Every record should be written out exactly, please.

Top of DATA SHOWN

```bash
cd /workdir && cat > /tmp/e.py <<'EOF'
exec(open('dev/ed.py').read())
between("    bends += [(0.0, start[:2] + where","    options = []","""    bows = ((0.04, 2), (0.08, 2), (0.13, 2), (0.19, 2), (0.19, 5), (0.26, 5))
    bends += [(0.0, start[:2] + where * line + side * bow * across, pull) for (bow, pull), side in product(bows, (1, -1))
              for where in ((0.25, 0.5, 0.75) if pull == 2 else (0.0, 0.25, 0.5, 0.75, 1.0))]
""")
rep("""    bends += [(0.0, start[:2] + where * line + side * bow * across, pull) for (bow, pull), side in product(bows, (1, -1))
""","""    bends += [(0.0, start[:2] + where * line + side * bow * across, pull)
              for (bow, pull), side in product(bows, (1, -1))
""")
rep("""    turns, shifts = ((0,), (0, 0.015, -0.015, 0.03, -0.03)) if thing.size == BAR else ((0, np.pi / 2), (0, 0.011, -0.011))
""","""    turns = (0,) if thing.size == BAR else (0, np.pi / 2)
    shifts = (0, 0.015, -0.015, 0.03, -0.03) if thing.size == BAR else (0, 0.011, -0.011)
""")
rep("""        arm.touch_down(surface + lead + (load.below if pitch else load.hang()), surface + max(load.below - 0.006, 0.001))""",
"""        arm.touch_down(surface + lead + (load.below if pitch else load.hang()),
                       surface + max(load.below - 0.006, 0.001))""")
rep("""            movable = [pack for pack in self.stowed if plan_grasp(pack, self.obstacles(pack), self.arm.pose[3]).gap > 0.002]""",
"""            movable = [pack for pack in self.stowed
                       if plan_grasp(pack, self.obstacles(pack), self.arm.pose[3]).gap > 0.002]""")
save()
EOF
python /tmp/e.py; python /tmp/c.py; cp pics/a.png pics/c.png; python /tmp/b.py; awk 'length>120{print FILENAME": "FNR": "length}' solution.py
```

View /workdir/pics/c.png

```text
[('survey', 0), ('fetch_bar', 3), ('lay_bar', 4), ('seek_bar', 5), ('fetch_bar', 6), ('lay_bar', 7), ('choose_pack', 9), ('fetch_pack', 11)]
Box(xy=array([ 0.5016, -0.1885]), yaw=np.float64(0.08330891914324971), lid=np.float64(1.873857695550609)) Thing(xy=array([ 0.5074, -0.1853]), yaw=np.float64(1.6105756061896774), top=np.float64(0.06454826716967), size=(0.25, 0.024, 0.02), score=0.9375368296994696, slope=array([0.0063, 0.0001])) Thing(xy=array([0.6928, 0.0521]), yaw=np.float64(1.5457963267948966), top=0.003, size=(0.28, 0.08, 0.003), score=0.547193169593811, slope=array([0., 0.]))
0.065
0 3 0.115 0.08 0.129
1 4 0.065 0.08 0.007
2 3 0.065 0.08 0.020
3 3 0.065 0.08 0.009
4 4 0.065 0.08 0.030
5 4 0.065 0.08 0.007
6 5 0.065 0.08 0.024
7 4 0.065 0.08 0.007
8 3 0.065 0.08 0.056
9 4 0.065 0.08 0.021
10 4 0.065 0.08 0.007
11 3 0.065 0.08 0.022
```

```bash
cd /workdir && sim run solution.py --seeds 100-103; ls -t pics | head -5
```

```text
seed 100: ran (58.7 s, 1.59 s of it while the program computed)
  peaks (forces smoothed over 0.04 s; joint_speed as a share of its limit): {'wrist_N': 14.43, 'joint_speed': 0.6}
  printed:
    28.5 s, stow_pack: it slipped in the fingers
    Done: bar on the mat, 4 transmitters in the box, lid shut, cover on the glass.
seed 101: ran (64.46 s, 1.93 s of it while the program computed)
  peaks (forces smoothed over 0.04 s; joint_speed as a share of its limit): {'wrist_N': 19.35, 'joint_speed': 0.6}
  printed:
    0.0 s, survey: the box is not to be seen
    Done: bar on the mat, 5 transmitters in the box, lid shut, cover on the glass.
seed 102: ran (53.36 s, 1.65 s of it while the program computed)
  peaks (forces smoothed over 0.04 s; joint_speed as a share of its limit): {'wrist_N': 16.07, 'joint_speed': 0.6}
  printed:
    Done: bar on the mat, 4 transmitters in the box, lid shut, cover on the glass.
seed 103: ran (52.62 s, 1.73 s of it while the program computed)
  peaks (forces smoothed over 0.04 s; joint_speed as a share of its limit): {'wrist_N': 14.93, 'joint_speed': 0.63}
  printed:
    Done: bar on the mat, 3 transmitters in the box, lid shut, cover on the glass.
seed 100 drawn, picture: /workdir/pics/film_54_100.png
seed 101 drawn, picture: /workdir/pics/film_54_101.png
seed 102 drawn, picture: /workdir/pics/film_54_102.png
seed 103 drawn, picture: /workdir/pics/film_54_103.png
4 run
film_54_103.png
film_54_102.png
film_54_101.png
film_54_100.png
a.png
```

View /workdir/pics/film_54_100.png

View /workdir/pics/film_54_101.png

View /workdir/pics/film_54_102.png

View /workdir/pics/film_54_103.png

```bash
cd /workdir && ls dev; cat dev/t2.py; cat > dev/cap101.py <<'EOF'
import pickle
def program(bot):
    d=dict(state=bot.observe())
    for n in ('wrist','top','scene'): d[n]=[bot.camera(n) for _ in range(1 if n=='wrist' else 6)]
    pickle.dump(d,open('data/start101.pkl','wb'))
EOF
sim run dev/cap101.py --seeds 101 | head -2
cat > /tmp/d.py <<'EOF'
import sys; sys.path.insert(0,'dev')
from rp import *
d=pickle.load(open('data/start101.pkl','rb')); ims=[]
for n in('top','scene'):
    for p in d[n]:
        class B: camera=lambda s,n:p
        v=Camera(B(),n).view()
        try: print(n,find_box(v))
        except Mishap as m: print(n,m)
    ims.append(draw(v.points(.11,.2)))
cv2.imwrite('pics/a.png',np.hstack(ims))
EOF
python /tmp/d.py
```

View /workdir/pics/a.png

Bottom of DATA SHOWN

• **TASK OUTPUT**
```bash
cd /workdir && cat > /tmp/e.py <<'EOF'
exec(open('dev/ed.py').read())
between("    bends += [(0.0, start[:2] + where","    options = []","""    bows = ((0.04, 2), (0.08, 2), (0.13, 2), (0.19, 2), (0.19, 5), (0.26, 5))
    bends += [(0.0, start[:2] + where * line + side * bow * across, pull) for (bow, pull), side in product(bows, (1, -1))
              for where in ((0.25, 0.5, 0.75) if pull == 2 else (0.0, 0.25, 0.5, 0.75, 1.0))]
""")
rep("""    bends += [(0.0, start[:2] + where * line + side * bow * across, pull) for (bow, pull), side in product(bows, (1, -1))
""","""    bends += [(0.0, start[:2] + where * line + side * bow * across, pull)
              for (bow, pull), side in product(bows, (1, -1))
""")
rep("""    turns, shifts = ((0,), (0, 0.015, -0.015, 0.03, -0.03)) if thing.size == BAR else ((0, np.pi / 2), (0, 0.011, -0.011))
""","""    turns = (0,) if thing.size == BAR else (0, np.pi / 2)
    shifts = (0, 0.015, -0.015, 0.03, -0.03) if thing.size == BAR else (0, 0.011, -0.011)
""")
rep("""        arm.touch_down(surface + lead + (load.below if pitch else load.hang()), surface + max(load.below - 0.006, 0.001))""",
"""        arm.touch_down(surface + lead + (load.below if pitch else load.hang()),
                       surface + max(load.below - 0.006, 0.001))""")
rep("""            movable = [pack for pack in self.stowed if plan_grasp(pack, self.obstacles(pack), self.arm.pose[3]).gap > 0.002]""",
"""            movable = [pack for pack in self.stowed
                       if plan_grasp(pack, self.obstacles(pack), self.arm.pose[3]).gap > 0.002]""")
save()
EOF
python /tmp/e.py; python /tmp/c.py; cp pics/a.png pics/c.png; python /tmp/b.py; awk 'length>120{print FILENAME": "FNR": "length}' solution.py
```

View /workdir/pics/c.png

```text
[('survey', 0), ('fetch_bar', 3), ('lay_bar', 4), ('seek_bar', 5), ('fetch_bar', 6), ('lay_bar', 7), ('choose_pack', 9), ('fetch_pack', 11)]
Box(xy=array([ 0.5016, -0.1885]), yaw=np.float64(0.08330891914324971), lid=np.float64(1.873857695550609)) Thing(xy=array([ 0.5074, -0.1853]), yaw=np.float64(1.6105756061896774), top=np.float64(0.06454826716967), size=(0.25, 0.024, 0.02), score=0.9375368296994696, slope=array([0.0063, 0.0001])) Thing(xy=array([0.6928, 0.0521]), yaw=np.float64(1.5457963267948966), top=0.003, size=(0.28, 0.08, 0.003), score=0.547193169593811, slope=array([0., 0.]))
0.065
0 3 0.115 0.08 0.129
1 4 0.065 0.08 0.007
2 3 0.065 0.08 0.020
3 3 0.065 0.08 0.009
4 4 0.065 0.08 0.030
5 4 0.065 0.08 0.007
6 5 0.065 0.08 0.024
7 4 0.065 0.08 0.007
8 3 0.065 0.08 0.056
9 4 0.065 0.08 0.021
10 4 0.065 0.08 0.007
11 3 0.065 0.08 0.022
```

```bash
cd /workdir && sim run solution.py --seeds 100-103; ls -t pics | head -5
```

```text
seed 100: ran (58.7 s, 1.59 s of it while the program computed)
  peaks (forces smoothed over 0.04 s; joint_speed as a share of its limit): {'wrist_N': 14.43, 'joint_speed': 0.6}
  printed:
    28.5 s, stow_pack: it slipped in the fingers
    Done: bar on the mat, 4 transmitters in the box, lid shut, cover on the glass.
seed 101: ran (64.46 s, 1.93 s of it while the program computed)
  peaks (forces smoothed over 0.04 s; joint_speed as a share of its limit): {'wrist_N': 19.35, 'joint_speed': 0.6}
  printed:
    0.0 s, survey: the box is not to be seen
    Done: bar on the mat, 5 transmitters in the box, lid shut, cover on the glass.
seed 102: ran (53.36 s, 1.65 s of it while the program computed)
  peaks (forces smoothed over 0.04 s; joint_speed as a share of its limit): {'wrist_N': 16.07, 'joint_speed': 0.6}
  printed:
    Done: bar on the mat, 4 transmitters in the box, lid shut, cover on the glass.
seed 103: ran (52.62 s, 1.73 s of it while the program computed)
  peaks (forces smoothed over 0.04 s; joint_speed as a share of its limit): {'wrist_N': 14.93, 'joint_speed': 0.63}
  printed:
    Done: bar on the mat, 3 transmitters in the box, lid shut, cover on the glass.
seed 100 drawn, picture: /workdir/pics/film_54_100.png
seed 101 drawn, picture: /workdir/pics/film_54_101.png
seed 102 drawn, picture: /workdir/pics/film_54_102.png
seed 103 drawn, picture: /workdir/pics/film_54_103.png
4 run
film_54_103.png
film_54_102.png
film_54_101.png
film_54_100.png
a.png
```

View /workdir/pics/film_54_100.png

View /workdir/pics/film_54_101.png

View /workdir/pics/film_54_102.png

View /workdir/pics/film_54_103.png

```bash
cd /workdir && ls dev; cat dev/t2.py; cat > dev/cap101.py <<'EOF'
import pickle
def program(bot):
    d=dict(state=bot.observe())
    for n in ('wrist','top','scene'): d[n]=[bot.camera(n) for _ in range(1 if n=='wrist' else 6)]
    pickle.dump(d,open('data/start101.pkl','wb'))
EOF
sim run dev/cap101.py --seeds 101 | head -2
cat > /tmp/d.py <<'EOF'
import sys; sys.path.insert(0,'dev')
from rp import *
d=pickle.load(open('data/start101.pkl','rb')); ims=[]
for n in('top','scene'):
    for p in d[n]:
        class B: camera=lambda s,n:p
        v=Camera(B(),n).view()
        try: print(n,find_box(v))
        except Mishap as m: print(n,m)
    ims.append(draw(v.points(.11,.2)))
cv2.imwrite('pics/a.png',np.hstack(ims))
EOF
python /tmp/d.py
```

View /workdir/pics/a.png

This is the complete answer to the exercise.